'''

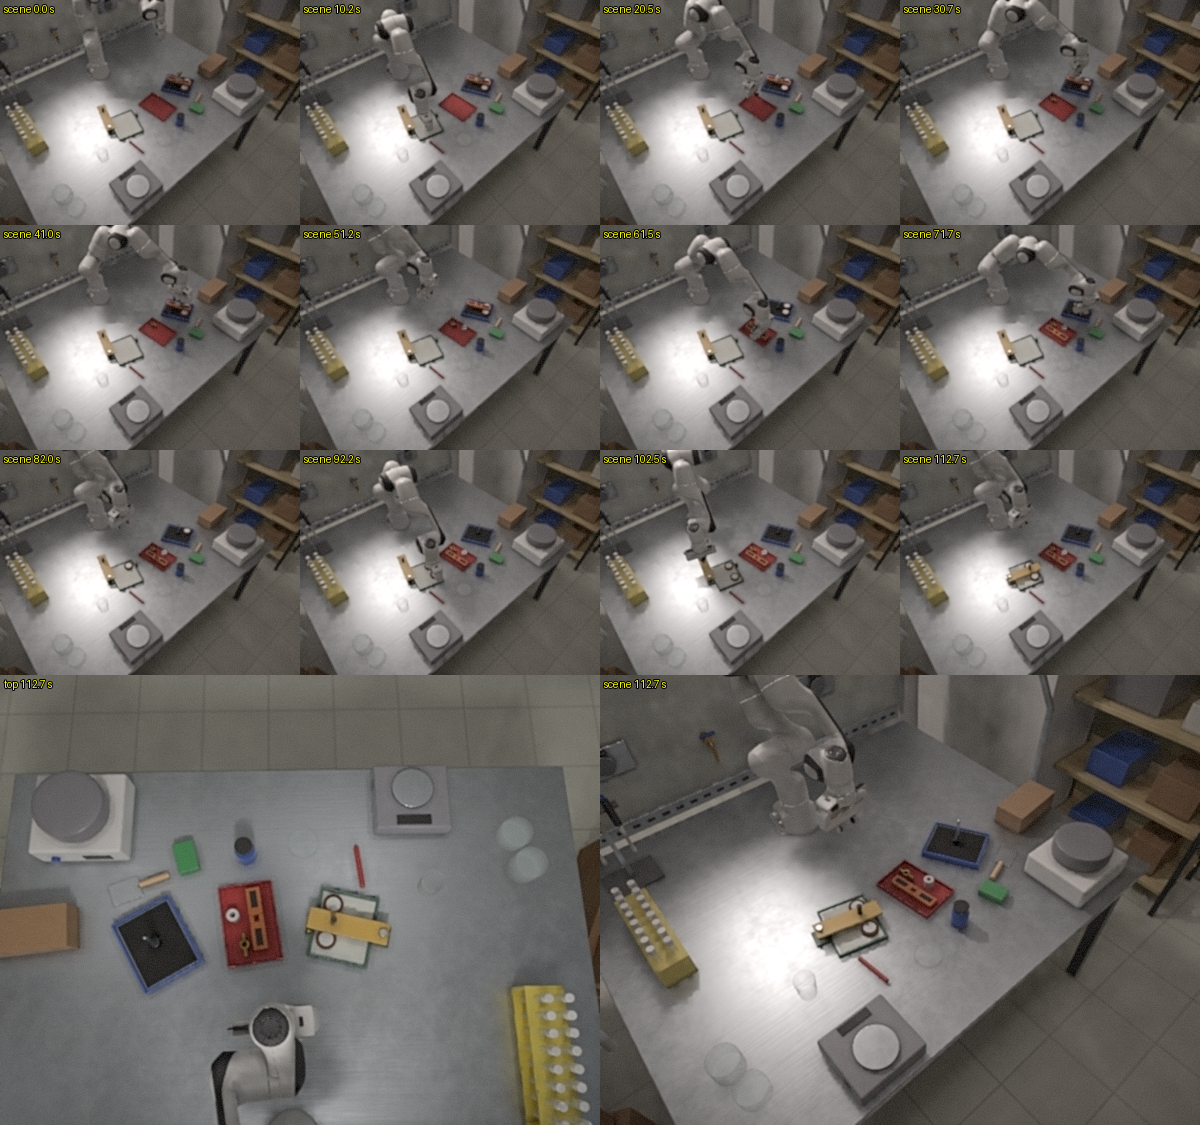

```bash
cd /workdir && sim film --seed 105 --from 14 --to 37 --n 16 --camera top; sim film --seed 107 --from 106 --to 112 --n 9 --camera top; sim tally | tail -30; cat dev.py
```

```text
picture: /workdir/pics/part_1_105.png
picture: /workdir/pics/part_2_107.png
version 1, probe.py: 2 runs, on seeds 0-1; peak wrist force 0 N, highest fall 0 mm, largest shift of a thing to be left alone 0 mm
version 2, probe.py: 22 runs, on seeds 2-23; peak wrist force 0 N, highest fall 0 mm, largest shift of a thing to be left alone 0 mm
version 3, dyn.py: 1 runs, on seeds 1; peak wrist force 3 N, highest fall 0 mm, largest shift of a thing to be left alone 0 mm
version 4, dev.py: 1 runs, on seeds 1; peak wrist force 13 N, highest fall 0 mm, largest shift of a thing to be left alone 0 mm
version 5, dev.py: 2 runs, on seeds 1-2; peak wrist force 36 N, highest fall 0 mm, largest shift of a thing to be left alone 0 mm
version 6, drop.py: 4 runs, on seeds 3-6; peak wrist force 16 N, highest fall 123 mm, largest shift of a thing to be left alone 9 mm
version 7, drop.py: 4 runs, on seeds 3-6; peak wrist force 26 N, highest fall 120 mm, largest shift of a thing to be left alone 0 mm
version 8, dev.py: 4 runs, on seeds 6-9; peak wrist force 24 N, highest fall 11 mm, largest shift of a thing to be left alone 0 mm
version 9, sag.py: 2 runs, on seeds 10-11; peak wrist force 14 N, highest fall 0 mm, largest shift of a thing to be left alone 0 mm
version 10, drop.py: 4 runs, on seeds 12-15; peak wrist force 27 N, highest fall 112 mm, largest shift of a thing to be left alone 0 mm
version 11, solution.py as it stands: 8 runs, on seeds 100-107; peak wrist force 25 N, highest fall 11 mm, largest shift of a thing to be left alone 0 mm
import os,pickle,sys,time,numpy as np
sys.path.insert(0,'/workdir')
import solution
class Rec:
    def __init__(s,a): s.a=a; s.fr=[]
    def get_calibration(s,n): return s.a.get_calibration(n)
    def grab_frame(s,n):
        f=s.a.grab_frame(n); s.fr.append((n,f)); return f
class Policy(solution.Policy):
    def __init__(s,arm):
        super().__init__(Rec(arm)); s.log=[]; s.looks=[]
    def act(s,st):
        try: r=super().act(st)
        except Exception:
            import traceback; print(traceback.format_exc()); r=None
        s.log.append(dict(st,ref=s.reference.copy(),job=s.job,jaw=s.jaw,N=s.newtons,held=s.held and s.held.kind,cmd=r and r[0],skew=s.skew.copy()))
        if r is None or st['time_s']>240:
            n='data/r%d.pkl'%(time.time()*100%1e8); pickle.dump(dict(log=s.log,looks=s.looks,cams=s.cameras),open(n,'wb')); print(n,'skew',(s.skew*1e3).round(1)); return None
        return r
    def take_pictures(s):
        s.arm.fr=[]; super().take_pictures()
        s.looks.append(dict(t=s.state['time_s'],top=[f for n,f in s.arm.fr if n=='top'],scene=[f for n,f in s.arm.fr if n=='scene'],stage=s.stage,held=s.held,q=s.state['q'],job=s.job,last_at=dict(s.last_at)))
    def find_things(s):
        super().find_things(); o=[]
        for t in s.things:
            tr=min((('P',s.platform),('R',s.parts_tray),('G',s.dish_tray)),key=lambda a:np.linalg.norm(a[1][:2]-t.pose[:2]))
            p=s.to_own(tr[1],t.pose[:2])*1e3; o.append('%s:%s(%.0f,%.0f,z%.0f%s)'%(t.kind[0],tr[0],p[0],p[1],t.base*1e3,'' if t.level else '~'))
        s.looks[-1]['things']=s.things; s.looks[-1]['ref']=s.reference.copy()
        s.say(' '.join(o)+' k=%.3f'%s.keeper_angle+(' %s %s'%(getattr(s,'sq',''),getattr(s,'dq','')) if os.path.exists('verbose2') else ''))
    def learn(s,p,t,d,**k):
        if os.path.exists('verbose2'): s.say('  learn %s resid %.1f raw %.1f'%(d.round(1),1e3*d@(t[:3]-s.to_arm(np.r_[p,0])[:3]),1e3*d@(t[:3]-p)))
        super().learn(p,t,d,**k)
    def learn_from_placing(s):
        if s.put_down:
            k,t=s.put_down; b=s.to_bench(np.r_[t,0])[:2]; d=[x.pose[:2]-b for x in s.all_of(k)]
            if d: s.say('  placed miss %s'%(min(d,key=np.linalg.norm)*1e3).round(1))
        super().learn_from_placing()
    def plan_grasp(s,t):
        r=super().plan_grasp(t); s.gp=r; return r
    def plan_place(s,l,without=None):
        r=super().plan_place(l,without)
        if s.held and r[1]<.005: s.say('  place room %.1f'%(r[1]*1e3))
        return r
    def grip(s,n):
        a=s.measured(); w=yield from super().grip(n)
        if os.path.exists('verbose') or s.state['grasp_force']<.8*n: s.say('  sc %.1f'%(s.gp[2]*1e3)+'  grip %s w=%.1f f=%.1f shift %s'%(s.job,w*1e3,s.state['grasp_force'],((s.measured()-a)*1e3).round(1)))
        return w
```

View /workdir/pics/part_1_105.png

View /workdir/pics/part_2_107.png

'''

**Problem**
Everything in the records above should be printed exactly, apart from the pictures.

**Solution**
```bash
cd /workdir && sim film --seed 105 --from 14 --to 37 --n 16 --camera top; sim film --seed 107 --from 106 --to 112 --n 9 --camera top; sim tally | tail -30; cat dev.py
```

```text
picture: /workdir/pics/part_1_105.png
picture: /workdir/pics/part_2_107.png
version 1, probe.py: 2 runs, on seeds 0-1; peak wrist force 0 N, highest fall 0 mm, largest shift of a thing to be left alone 0 mm
version 2, probe.py: 22 runs, on seeds 2-23; peak wrist force 0 N, highest fall 0 mm, largest shift of a thing to be left alone 0 mm
version 3, dyn.py: 1 runs, on seeds 1; peak wrist force 3 N, highest fall 0 mm, largest shift of a thing to be left alone 0 mm
version 4, dev.py: 1 runs, on seeds 1; peak wrist force 13 N, highest fall 0 mm, largest shift of a thing to be left alone 0 mm
version 5, dev.py: 2 runs, on seeds 1-2; peak wrist force 36 N, highest fall 0 mm, largest shift of a thing to be left alone 0 mm
version 6, drop.py: 4 runs, on seeds 3-6; peak wrist force 16 N, highest fall 123 mm, largest shift of a thing to be left alone 9 mm
version 7, drop.py: 4 runs, on seeds 3-6; peak wrist force 26 N, highest fall 120 mm, largest shift of a thing to be left alone 0 mm
version 8, dev.py: 4 runs, on seeds 6-9; peak wrist force 24 N, highest fall 11 mm, largest shift of a thing to be left alone 0 mm
version 9, sag.py: 2 runs, on seeds 10-11; peak wrist force 14 N, highest fall 0 mm, largest shift of a thing to be left alone 0 mm
version 10, drop.py: 4 runs, on seeds 12-15; peak wrist force 27 N, highest fall 112 mm, largest shift of a thing to be left alone 0 mm
version 11, solution.py as it stands: 8 runs, on seeds 100-107; peak wrist force 25 N, highest fall 11 mm, largest shift of a thing to be left alone 0 mm
import os,pickle,sys,time,numpy as np
sys.path.insert(0,'/workdir')
import solution
class Rec:
    def __init__(s,a): s.a=a; s.fr=[]
    def get_calibration(s,n): return s.a.get_calibration(n)
    def grab_frame(s,n):
        f=s.a.grab_frame(n); s.fr.append((n,f)); return f
class Policy(solution.Policy):
    def __init__(s,arm):
        super().__init__(Rec(arm)); s.log=[]; s.looks=[]
    def act(s,st):
        try: r=super().act(st)
        except Exception:
            import traceback; print(traceback.format_exc()); r=None
        s.log.append(dict(st,ref=s.reference.copy(),job=s.job,jaw=s.jaw,N=s.newtons,held=s.held and s.held.kind,cmd=r and r[0],skew=s.skew.copy()))
        if r is None or st['time_s']>240:
            n='data/r%d.pkl'%(time.time()*100%1e8); pickle.dump(dict(log=s.log,looks=s.looks,cams=s.cameras),open(n,'wb')); print(n,'skew',(s.skew*1e3).round(1)); return None
        return r
    def take_pictures(s):
        s.arm.fr=[]; super().take_pictures()
        s.looks.append(dict(t=s.state['time_s'],top=[f for n,f in s.arm.fr if n=='top'],scene=[f for n,f in s.arm.fr if n=='scene'],stage=s.stage,held=s.held,q=s.state['q'],job=s.job,last_at=dict(s.last_at)))
    def find_things(s):
        super().find_things(); o=[]
        for t in s.things:
            tr=min((('P',s.platform),('R',s.parts_tray),('G',s.dish_tray)),key=lambda a:np.linalg.norm(a[1][:2]-t.pose[:2]))
            p=s.to_own(tr[1],t.pose[:2])*1e3; o.append('%s:%s(%.0f,%.0f,z%.0f%s)'%(t.kind[0],tr[0],p[0],p[1],t.base*1e3,'' if t.level else '~'))
        s.looks[-1]['things']=s.things; s.looks[-1]['ref']=s.reference.copy()
        s.say(' '.join(o)+' k=%.3f'%s.keeper_angle+(' %s %s'%(getattr(s,'sq',''),getattr(s,'dq','')) if os.path.exists('verbose2') else ''))
    def learn(s,p,t,d,**k):
        if os.path.exists('verbose2'): s.say('  learn %s resid %.1f raw %.1f'%(d.round(1),1e3*d@(t[:3]-s.to_arm(np.r_[p,0])[:3]),1e3*d@(t[:3]-p)))
        super().learn(p,t,d,**k)
    def learn_from_placing(s):
        if s.put_down:
            k,t=s.put_down; b=s.to_bench(np.r_[t,0])[:2]; d=[x.pose[:2]-b for x in s.all_of(k)]
            if d: s.say('  placed miss %s'%(min(d,key=np.linalg.norm)*1e3).round(1))
        super().learn_from_placing()
    def plan_grasp(s,t):
        r=super().plan_grasp(t); s.gp=r; return r
    def plan_place(s,l,without=None):
        r=super().plan_place(l,without)
        if s.held and r[1]<.005: s.say('  place room %.1f'%(r[1]*1e3))
        return r
    def grip(s,n):
        a=s.measured(); w=yield from super().grip(n)
        if os.path.exists('verbose') or s.state['grasp_force']<.8*n: s.say('  sc %.1f'%(s.gp[2]*1e3)+'  grip %s w=%.1f f=%.1f shift %s'%(s.job,w*1e3,s.state['grasp_force'],((s.measured()-a)*1e3).round(1)))
        return w
```

View /workdir/pics/part_1_105.png

View /workdir/pics/part_2_107.png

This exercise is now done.